The guy who advocates shipping illegals to the U.S. and screams racism at Americans who don't like it is the same guy who wrecked the Chiapas water supply to turn a profit.  The Mexican locals got diabetes from it, they come up here illegally for treatment, and all is hunky-dory from the Vicente Fox point of view.

The story highlights something that really needs to be brought up in the illegal immigration debate: the lousy failures of the governments that ship illegals, something they are rarely ever on the spot for, not the way ordinary Americans are.  Why isn't Fox answering some questions about this, given his record of illegal alien advocacy and wealthy lifestyle?

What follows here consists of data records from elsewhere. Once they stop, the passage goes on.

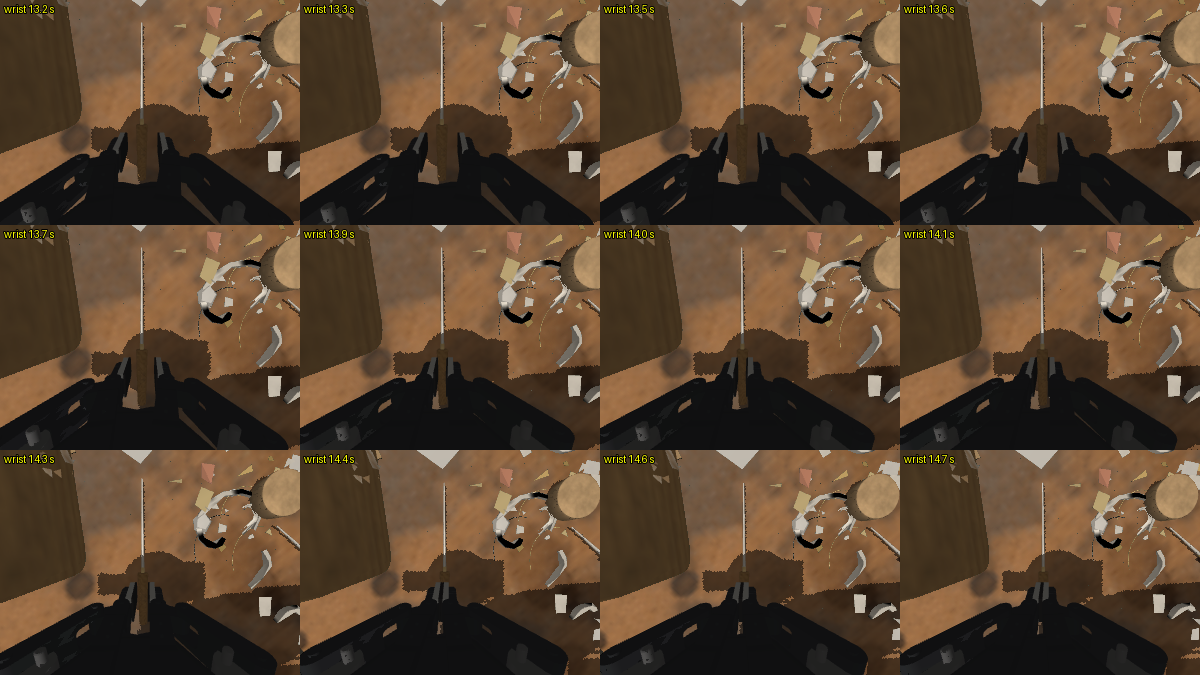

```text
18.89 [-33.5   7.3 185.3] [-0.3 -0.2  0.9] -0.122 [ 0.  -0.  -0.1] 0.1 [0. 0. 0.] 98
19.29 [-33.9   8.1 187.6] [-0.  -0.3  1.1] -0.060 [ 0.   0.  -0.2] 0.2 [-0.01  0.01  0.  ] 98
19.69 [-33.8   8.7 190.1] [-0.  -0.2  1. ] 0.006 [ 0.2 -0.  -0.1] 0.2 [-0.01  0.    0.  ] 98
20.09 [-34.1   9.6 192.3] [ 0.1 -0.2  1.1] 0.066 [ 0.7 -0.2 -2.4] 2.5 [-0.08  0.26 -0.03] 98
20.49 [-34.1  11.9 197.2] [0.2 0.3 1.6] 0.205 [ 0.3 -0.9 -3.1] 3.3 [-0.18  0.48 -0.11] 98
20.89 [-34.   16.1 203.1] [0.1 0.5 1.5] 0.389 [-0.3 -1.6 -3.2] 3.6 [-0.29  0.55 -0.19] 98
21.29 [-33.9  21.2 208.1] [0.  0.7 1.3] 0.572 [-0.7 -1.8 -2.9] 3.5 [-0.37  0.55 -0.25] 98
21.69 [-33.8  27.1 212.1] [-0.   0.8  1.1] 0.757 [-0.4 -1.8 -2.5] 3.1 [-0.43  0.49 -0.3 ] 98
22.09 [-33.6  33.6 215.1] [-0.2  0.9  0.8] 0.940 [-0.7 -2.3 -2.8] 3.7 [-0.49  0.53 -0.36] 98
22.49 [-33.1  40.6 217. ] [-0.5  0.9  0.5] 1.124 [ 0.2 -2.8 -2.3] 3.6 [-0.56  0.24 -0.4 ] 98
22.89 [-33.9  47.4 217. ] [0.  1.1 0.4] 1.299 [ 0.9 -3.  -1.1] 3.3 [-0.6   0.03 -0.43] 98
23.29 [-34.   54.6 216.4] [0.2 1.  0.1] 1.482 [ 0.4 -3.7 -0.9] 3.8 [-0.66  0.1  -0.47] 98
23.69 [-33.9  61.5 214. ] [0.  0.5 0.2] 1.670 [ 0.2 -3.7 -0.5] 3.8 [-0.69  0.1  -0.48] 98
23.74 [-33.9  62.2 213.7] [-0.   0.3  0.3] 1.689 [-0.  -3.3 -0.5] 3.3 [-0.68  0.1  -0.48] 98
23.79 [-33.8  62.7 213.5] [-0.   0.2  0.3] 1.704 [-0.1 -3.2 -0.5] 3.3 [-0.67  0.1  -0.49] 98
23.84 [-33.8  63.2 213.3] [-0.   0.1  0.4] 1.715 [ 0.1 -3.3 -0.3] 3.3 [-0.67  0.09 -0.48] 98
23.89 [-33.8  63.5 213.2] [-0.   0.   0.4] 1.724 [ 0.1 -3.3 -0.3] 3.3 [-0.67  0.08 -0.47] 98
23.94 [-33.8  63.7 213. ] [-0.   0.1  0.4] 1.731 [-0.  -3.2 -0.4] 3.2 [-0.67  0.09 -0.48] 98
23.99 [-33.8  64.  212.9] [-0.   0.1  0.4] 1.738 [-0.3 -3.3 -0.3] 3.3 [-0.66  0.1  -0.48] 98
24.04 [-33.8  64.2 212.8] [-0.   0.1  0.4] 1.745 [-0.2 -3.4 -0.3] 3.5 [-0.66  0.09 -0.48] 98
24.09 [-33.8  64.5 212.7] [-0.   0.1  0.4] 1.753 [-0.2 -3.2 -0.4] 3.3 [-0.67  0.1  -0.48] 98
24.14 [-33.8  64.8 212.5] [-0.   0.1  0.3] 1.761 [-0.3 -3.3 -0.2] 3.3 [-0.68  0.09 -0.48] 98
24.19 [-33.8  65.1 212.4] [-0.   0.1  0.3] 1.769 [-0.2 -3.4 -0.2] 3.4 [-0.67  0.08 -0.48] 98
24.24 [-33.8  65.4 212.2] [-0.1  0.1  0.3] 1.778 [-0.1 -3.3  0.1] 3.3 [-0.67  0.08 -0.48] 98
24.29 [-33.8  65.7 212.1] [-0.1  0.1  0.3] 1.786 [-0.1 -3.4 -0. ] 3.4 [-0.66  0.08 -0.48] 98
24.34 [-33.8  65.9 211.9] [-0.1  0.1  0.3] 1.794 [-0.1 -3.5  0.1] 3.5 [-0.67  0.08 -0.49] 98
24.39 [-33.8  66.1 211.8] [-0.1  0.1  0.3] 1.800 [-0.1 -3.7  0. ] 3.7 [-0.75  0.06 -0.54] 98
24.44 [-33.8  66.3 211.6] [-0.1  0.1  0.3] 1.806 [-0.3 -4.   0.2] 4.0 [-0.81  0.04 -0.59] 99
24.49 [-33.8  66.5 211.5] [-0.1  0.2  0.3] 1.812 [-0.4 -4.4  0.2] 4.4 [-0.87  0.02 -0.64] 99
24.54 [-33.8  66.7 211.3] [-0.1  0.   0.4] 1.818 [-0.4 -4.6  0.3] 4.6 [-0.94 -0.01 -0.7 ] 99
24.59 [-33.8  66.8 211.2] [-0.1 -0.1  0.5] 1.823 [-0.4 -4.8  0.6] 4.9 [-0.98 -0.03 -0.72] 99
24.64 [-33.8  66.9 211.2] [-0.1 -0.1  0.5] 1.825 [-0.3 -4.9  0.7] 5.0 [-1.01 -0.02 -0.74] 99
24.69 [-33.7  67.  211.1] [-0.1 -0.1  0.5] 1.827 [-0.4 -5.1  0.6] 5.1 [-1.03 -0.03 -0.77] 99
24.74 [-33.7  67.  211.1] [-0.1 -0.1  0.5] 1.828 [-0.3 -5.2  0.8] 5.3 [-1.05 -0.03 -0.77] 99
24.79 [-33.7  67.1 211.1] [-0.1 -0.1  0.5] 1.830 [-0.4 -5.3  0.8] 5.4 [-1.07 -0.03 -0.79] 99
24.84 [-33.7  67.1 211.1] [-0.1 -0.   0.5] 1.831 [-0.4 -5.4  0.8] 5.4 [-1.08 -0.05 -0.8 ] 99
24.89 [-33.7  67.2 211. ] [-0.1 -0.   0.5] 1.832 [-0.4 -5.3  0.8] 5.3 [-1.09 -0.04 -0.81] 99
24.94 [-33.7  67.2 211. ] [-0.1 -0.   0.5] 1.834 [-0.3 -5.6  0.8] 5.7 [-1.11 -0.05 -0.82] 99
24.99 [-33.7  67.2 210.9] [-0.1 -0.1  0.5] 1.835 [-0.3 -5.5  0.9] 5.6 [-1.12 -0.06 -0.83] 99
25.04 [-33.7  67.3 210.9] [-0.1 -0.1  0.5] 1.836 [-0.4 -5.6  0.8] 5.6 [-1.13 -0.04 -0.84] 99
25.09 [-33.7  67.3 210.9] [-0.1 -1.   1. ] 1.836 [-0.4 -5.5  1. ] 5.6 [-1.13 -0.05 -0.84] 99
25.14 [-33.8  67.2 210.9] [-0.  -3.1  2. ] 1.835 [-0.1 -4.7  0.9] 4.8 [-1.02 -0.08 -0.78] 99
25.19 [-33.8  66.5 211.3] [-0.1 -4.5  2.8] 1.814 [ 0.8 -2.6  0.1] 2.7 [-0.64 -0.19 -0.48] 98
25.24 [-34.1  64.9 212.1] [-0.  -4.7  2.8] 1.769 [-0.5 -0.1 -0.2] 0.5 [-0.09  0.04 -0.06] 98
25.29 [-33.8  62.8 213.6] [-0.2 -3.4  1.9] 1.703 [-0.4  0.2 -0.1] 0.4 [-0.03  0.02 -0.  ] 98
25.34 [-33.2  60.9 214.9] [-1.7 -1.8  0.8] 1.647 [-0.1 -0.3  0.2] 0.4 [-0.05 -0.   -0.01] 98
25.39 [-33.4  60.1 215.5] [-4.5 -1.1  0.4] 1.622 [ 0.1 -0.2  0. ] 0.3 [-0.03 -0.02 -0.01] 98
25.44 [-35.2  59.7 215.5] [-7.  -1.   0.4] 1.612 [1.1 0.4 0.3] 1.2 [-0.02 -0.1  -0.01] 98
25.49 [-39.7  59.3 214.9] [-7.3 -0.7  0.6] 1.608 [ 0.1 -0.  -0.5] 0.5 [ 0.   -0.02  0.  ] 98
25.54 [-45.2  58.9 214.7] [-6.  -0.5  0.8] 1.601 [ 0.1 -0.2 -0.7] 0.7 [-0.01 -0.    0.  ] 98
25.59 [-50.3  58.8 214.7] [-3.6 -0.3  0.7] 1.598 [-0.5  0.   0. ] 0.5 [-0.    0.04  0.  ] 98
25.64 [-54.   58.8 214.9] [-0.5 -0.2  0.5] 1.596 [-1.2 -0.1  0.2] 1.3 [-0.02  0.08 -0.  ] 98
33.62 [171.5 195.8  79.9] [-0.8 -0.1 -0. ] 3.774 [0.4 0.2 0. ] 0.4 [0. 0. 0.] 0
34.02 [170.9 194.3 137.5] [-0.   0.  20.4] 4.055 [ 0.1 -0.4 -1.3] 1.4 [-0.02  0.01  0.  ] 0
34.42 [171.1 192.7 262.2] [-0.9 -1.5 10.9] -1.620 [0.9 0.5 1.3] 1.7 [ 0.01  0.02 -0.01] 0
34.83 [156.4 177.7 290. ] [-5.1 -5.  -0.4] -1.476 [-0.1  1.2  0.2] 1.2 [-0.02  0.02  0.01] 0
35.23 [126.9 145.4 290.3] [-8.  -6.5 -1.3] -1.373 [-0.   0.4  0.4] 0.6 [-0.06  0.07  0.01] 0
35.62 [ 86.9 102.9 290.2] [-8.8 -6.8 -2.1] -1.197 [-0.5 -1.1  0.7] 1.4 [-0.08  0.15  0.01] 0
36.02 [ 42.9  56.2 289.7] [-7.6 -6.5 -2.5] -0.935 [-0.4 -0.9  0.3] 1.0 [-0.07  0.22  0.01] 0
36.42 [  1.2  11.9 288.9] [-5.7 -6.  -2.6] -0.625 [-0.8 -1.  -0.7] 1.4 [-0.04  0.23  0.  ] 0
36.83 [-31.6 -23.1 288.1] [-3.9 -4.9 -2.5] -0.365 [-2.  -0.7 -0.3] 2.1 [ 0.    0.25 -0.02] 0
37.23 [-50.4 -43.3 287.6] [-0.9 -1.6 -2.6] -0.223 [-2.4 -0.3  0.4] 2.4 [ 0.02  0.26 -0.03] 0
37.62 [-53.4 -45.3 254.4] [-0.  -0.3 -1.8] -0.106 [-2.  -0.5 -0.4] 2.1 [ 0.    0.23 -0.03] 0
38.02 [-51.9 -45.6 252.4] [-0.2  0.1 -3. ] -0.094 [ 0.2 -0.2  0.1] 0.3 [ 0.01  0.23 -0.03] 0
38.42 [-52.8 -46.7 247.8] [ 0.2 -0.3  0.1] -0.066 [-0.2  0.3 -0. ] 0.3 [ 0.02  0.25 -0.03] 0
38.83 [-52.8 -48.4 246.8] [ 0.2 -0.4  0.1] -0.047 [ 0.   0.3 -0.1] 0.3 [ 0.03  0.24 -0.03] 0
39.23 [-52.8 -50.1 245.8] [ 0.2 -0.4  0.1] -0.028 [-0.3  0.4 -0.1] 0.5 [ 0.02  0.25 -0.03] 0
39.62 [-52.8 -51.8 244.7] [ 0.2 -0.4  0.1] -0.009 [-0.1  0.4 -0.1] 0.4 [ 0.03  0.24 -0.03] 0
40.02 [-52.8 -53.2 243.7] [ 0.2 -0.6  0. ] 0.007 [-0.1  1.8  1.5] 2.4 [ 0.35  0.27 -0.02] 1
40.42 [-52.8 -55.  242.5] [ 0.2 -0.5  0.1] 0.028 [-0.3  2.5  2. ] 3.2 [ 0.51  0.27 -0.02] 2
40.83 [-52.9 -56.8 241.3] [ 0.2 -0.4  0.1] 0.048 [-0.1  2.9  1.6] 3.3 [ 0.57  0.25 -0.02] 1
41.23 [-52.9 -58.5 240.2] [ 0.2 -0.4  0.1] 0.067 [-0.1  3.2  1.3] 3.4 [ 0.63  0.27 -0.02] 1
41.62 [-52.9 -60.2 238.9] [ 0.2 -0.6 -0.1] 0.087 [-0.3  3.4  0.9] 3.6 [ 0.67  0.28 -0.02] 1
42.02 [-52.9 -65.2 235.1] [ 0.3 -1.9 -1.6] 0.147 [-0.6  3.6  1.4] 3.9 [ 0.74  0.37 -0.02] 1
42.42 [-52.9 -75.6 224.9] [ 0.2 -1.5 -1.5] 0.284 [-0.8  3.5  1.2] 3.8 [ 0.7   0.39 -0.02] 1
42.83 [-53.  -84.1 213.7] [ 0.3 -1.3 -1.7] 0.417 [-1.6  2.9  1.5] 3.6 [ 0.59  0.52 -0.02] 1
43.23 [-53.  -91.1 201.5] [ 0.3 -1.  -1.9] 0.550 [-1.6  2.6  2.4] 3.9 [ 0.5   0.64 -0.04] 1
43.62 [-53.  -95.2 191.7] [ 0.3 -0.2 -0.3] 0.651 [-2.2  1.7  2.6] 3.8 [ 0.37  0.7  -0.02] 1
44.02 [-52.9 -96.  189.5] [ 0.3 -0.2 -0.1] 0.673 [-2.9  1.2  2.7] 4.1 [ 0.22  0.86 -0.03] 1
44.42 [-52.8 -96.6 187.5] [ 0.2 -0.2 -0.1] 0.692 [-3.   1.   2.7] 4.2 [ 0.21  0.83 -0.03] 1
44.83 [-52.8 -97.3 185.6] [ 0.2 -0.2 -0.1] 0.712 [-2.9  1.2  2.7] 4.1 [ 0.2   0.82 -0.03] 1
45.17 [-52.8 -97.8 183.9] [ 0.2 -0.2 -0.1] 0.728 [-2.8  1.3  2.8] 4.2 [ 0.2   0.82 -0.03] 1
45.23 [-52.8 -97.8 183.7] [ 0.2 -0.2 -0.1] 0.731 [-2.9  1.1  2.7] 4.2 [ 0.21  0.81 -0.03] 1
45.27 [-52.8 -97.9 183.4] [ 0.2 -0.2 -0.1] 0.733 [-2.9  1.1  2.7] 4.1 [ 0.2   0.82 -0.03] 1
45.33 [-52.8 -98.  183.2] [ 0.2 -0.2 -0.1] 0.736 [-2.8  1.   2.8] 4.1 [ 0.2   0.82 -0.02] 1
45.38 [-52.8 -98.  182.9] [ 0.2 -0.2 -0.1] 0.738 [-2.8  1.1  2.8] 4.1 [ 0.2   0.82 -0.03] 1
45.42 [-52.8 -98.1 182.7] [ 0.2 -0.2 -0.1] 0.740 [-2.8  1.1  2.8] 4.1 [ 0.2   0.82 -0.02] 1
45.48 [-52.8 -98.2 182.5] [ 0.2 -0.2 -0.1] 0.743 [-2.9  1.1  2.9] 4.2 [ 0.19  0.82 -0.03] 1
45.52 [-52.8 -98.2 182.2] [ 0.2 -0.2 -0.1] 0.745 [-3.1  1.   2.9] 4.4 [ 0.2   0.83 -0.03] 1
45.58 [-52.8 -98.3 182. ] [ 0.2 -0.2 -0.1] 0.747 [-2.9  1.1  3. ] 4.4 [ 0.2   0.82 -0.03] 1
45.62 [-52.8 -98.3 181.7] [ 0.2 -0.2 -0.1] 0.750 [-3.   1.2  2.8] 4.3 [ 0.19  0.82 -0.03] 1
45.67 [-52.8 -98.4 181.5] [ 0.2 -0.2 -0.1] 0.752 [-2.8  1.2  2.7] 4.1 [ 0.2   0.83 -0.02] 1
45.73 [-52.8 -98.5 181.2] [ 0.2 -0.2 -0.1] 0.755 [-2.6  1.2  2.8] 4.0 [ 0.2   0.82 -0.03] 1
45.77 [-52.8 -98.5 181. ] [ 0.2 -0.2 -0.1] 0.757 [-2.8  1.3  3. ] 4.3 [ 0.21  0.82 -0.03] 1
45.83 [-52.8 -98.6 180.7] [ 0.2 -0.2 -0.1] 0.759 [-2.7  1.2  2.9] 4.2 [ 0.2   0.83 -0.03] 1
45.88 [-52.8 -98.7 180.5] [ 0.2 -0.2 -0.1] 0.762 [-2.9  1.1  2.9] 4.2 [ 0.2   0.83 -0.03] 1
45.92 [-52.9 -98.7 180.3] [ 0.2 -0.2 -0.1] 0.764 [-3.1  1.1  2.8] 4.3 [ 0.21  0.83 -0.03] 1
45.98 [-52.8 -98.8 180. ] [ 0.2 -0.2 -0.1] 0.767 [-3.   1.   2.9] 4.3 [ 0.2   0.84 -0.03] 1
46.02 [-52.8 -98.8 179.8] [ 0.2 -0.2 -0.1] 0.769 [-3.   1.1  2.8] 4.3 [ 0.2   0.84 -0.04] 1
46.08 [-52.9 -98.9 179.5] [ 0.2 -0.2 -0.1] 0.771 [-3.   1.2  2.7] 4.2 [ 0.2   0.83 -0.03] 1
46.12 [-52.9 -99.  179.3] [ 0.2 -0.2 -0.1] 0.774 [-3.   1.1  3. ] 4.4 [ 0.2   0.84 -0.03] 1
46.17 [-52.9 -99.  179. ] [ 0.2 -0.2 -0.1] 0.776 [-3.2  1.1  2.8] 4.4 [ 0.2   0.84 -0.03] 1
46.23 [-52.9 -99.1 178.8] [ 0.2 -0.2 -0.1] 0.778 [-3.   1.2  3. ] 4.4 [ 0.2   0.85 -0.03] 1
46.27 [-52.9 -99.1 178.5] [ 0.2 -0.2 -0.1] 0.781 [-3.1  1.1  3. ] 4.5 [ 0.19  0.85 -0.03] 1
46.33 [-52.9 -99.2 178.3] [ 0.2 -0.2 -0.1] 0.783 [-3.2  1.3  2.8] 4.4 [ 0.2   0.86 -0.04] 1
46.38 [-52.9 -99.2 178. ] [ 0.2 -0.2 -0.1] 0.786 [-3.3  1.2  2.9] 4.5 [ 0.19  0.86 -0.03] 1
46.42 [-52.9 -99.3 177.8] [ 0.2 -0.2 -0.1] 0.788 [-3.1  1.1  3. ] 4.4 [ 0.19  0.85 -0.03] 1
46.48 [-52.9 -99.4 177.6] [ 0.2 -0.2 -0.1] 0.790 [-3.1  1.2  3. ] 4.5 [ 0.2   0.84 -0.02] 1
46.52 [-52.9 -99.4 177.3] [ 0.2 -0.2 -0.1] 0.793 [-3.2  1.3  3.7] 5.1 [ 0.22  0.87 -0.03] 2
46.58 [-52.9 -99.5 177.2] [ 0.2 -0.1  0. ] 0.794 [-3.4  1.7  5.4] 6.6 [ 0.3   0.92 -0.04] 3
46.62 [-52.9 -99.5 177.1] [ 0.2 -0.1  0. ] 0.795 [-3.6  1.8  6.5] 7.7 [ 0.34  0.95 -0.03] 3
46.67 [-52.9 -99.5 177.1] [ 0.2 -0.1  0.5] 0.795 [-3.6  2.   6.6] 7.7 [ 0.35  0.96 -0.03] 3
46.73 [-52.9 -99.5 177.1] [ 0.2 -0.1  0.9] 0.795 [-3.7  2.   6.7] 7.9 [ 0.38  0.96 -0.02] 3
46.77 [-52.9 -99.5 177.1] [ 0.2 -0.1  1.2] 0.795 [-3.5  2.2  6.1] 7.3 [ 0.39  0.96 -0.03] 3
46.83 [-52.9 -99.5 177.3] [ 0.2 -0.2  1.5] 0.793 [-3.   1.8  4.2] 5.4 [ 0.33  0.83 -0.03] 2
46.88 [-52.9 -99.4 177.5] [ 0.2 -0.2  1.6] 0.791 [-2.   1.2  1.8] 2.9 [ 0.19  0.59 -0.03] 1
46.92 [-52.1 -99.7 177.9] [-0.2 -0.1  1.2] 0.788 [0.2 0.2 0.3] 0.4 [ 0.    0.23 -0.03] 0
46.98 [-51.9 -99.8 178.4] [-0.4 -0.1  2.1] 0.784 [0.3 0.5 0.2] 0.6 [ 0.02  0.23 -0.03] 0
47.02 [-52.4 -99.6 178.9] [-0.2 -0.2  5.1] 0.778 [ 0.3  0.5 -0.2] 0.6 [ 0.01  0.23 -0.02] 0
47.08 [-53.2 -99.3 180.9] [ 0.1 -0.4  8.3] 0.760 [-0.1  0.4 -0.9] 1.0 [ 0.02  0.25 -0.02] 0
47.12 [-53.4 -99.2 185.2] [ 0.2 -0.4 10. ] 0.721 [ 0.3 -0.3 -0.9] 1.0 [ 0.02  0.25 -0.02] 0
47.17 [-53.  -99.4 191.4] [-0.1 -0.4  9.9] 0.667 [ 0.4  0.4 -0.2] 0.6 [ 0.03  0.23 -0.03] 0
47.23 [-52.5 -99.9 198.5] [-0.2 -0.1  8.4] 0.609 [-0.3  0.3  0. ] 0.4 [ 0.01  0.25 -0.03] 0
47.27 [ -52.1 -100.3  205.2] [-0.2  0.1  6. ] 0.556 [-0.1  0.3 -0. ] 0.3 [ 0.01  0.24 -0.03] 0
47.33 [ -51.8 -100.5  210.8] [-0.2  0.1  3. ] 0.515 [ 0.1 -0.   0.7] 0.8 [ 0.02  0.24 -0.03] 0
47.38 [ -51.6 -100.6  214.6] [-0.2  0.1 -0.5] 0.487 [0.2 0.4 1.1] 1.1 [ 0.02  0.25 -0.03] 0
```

Someone needs to put him on the spot for doing such deeds through his business career.  We all know he was a bad president, but apparently, the wreckage started early.  No wonder millions of Mexicans fled the country to El Norte.  Now he's jumped on the pot sales bandwagon, apparently to promote marijuana use and legalization, something else he's been a loudmouth on.

Can someone ask him about that?  This guy has a record of foisting toxic things on Mexicans and expecting us to pick up the bill.  How about a few questions for this hypocrite with such an awful record of harmful products – whether pot; Coke; or, worst of all, Mexican government?